The title story is part of a grand sci-fi tradition: the depiction of an odd universe with different existential laws, as seen through the eyes of the natives. Our narrator is a mechanical man, a pioneering scientist who finally uncovers the secret of his own operation and of his universe’s parameters. Alas, all is entropy, with doom on the horizon, but the mind of the scientist can still imagine events beyond futility and nihilism. Chiang channels Stanislaw Lem and the David Bunch of Moderan fame for a poignant parable.

At more than 100 pages, “The Lifecycle of Software Objects” is Chiang’s longest piece. A near-future tale about the invention of artificial intelligence, it combines the hard-edge cyber-chops of Greg Egan with the whimsy of Japanese anime.

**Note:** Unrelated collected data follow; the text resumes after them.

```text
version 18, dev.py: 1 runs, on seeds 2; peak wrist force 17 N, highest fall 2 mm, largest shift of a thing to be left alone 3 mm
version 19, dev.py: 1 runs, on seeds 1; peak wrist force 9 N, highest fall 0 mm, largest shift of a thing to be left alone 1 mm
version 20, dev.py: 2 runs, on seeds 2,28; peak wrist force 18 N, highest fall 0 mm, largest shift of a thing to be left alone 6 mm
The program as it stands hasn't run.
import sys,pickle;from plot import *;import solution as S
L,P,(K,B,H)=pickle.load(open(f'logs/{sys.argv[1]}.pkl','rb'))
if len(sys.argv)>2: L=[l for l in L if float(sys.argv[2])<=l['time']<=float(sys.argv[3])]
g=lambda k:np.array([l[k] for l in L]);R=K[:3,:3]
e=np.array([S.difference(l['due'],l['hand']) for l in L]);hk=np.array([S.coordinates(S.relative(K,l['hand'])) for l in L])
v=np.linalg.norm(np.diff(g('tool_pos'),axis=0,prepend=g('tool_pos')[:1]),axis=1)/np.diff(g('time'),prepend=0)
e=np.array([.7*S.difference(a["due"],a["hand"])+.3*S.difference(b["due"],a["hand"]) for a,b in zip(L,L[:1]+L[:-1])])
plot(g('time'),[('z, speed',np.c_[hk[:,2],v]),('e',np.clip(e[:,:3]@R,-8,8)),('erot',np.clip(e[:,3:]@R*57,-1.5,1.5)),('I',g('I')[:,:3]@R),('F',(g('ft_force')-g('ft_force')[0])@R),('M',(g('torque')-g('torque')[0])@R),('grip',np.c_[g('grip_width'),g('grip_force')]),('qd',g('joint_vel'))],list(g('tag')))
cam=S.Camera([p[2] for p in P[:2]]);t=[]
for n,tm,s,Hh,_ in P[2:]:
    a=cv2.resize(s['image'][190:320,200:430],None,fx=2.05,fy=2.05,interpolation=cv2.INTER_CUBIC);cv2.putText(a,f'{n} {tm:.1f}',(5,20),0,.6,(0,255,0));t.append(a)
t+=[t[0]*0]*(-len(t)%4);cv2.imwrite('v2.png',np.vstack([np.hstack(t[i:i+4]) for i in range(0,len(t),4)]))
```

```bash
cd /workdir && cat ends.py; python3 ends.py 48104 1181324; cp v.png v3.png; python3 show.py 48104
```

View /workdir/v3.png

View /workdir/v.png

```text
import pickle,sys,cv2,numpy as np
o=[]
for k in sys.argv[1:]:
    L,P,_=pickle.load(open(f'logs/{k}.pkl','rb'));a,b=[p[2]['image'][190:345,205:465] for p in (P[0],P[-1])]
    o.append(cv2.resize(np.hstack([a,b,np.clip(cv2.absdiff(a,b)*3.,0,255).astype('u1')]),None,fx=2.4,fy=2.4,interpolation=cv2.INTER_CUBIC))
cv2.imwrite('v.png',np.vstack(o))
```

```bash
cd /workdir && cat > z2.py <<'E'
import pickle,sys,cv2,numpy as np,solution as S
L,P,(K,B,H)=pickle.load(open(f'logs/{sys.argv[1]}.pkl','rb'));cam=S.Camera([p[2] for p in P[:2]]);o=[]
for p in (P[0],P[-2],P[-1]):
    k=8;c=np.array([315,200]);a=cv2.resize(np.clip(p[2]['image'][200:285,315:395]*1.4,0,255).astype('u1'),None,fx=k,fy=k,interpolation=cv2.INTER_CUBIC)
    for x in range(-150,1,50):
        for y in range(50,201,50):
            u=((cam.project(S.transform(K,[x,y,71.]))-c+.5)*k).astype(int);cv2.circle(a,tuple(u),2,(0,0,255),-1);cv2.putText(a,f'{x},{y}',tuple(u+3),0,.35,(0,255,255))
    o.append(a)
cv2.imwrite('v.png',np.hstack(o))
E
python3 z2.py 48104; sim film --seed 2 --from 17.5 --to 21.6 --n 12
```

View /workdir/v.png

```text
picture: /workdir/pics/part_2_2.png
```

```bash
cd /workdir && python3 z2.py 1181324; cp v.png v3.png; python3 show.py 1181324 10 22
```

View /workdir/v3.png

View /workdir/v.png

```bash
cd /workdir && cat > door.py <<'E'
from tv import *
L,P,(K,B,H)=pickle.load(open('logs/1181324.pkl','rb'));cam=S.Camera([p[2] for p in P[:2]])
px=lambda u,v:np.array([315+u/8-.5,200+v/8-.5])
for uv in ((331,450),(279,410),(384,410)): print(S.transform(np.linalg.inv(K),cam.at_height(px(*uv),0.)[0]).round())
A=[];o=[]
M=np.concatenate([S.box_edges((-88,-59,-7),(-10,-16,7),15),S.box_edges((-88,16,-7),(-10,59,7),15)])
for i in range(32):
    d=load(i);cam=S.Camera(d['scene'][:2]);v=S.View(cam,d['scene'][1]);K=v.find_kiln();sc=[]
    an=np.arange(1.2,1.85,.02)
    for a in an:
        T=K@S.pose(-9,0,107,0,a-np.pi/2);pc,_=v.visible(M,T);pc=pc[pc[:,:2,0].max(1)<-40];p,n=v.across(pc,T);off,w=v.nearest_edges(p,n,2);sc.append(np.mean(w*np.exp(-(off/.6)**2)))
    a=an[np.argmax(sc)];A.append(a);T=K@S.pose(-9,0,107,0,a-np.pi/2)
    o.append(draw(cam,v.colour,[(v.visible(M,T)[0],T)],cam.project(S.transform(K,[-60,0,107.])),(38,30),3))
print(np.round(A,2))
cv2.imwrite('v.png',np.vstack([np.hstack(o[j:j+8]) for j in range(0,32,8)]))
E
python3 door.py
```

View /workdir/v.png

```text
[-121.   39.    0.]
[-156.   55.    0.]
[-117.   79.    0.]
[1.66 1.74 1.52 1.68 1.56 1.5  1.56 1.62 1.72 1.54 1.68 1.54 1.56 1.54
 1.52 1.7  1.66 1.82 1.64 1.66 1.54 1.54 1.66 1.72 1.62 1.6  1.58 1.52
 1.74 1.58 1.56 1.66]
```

Our heroes are Ana — a former zookeeper and animal lover — and Derek, a visual artist and graphic designer. Finding themselves at work for the same firm, they help to create “digients,” virtual-reality critters like Tamagotchi pets. But as the beings grow in sapience — over a jump-cut tale spanning many years — issues arise of loyalty, love, and independence, along with the cruel realities of capitalism. The title assumes a rich irony, given the very real human qualities of these “software objects.”

In "The Truth of Fact, the Truth of Feeling," another technological gadget is poised to trigger a paradigm shift in human behavior. The ability for every individual to access objective recordings from their "lifelogs" drives an orgy of recriminations and self-doubt. Chiang illuminates this phenomenon with a clever parallel narrative about a tribesman encountering simple literacy.

The two stories original to this collection are both masterful and striking. Reading “Omphalos,” I recalled Philip José Farmer’s classic “Sail On! Sail On!” about Christopher Columbus’ catastrophic voyage around an Earth that is indeed flat. Chiang gives us an intricately limned universe where Creationism is fact. But, as always, it’s only through the dark-night-of-the-soul musings of his heroine, archaeologist Dorothea Morrell, that the story acquires dramatic heft. Finally, “Anxiety Is the Dizziness of Freedom” surveys with head-spinning intensity the implications of communication across divergent timelines. Combining Philip K. Dick paranoia with the matter-of-fact weirdness of William Gibson’s The Peripheral, Chiang brings us the pilgrim’s progress of Nat, a young woman whose cross-time scams lead her to hard-won enlightenment.

Despite Chiang’s approach to writing, both “The Merchant and the Alchemist’s Gate” and “The Lifecycle of Software Objects” are under development in Hollywood. His challenging and rewarding fiction proves that a sizable and appreciative audience exists for the kind of speculative fiction that doesn’t merely offer cosmic explosions, but that instead plucks both heartstrings and gray matter in equal measure.

Paul Di Filippo’s most recent novel is “The Deadly Kiss-Off.” He wrote this review for the Washington Post.